The Summer Everything Changed

An original coming-of-age story for teens: when her best friend pulls away the summer before senior year, Priya learns that growing up sometimes means letting people change without losing yourself.

Key takeaways

  • People we love are allowed to change, and loving them means making room for who they are becoming.
  • Holding too tightly to how things used to be can keep us from seeing the good in how things are.
  • Growing up is less about losing your old self than about deciding which parts of it to carry forward.

The Last Ordinary June

For eleven summers, Priya and Jordan had owned the town of Cedar Hollow the way only two best friends can own a place. They knew which fence boards were loose behind the bakery, which tree by the reservoir held weight all the way to the top branch, which hour of the afternoon the ice cream stand sold the day-old cones for half price. They had a routine so smooth it didn't feel like a routine at all β€” it felt like weather, like something that simply happened to them. Mornings at the pool. Afternoons on the bakery wall, legs swinging, splitting one enormous cinnamon roll. Evenings on Jordan's roof, talking until the streetlights came on.

Priya assumed this summer, the one before their last year of school, would be the same. She had counted on it the way you count on the sun. She had not understood yet that the things we count on most are exactly the things that change while we aren't looking.

The first sign came in the second week of June, when she texted Jordan about the pool and Jordan texted back, can't, working. Priya stared at the word as if it were written in another language. Working? Jordan had taken a job at the garden center on the edge of town β€” three afternoons a week, then four, then somehow most of them. She came to the bakery wall smelling of soil and sunscreen, and she was tired in a new way, a grown-up way, and she talked about people Priya had never met: Sam from the register, a college girl named Bex who was teaching her about succulents, a whole world that had grown up around Jordan in the space of a few weeks like a garden Priya had not been invited to plant.

The Space Between Them

Priya did what hurt people often do. She decided the problem was Jordan.

She told herself Jordan had gotten stuck-up, had outgrown her, had traded eleven years of friendship for a name tag and a paycheck. Every time Jordan mentioned Bex, Priya felt a hot, small stone of jealousy lodge under her ribs. She started saying no to the things Jordan did offer β€” a Sunday hike, an evening at the garden center after closing when Jordan could show her the greenhouse. "You're always busy now," Priya said, in a voice she meant to sound casual and which came out like an accusation. "I didn't want to interrupt your important life."

Jordan's face did something complicated. "I asked you to come with me," she said quietly. "You're the one who keeps saying no."

But Priya couldn't hear it. She was too busy mourning. All she could see was the shape of the summer she'd expected β€” the pool, the wall, the roof, the perfect unchanging thing β€” and the way reality kept failing to fit inside it.
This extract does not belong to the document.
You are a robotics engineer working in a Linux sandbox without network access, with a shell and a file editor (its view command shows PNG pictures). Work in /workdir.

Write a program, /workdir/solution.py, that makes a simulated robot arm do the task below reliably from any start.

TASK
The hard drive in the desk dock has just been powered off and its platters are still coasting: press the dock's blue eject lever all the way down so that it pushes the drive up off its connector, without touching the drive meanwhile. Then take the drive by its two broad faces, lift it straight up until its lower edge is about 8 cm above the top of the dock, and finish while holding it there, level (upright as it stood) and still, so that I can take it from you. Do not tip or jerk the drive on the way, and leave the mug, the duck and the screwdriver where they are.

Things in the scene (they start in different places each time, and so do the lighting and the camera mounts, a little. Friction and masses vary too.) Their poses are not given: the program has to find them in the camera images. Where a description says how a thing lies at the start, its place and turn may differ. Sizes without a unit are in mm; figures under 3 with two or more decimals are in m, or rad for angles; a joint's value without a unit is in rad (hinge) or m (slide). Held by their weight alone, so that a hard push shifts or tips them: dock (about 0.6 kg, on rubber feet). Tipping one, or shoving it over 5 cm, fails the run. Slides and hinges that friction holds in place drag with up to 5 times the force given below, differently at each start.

She spent her afternoons alone on the bakery wall now, eating half a cinnamon roll and throwing the other half to the pigeons, building a case in her head against her oldest friend.

Her grandmother noticed. Her grandmother always noticed. One evening, snapping beans on the porch, she said, without looking up, "You're holding your hand closed, beta."

"What?"

"Your friend. You're trying to hold her the way you held her when you were seven. But you can't keep a growing thing in a closed fist. You'll either crush it or it'll slip out. The only way to hold something that's getting bigger" β€” she opened her own weathered palm, flat and wide β€” "is like this. Open. So it has room."

The Meteor Shower

In late July, the news said there would be a meteor shower β€” the best in a decade, a hundred falling stars an hour, visible from anywhere dark enough. For one night, Cedar Hollow turned off its porch lights. And Jordan, despite everything, despite the weeks of Priya's coldness, texted: the reservoir hill, midnight. like always. please come.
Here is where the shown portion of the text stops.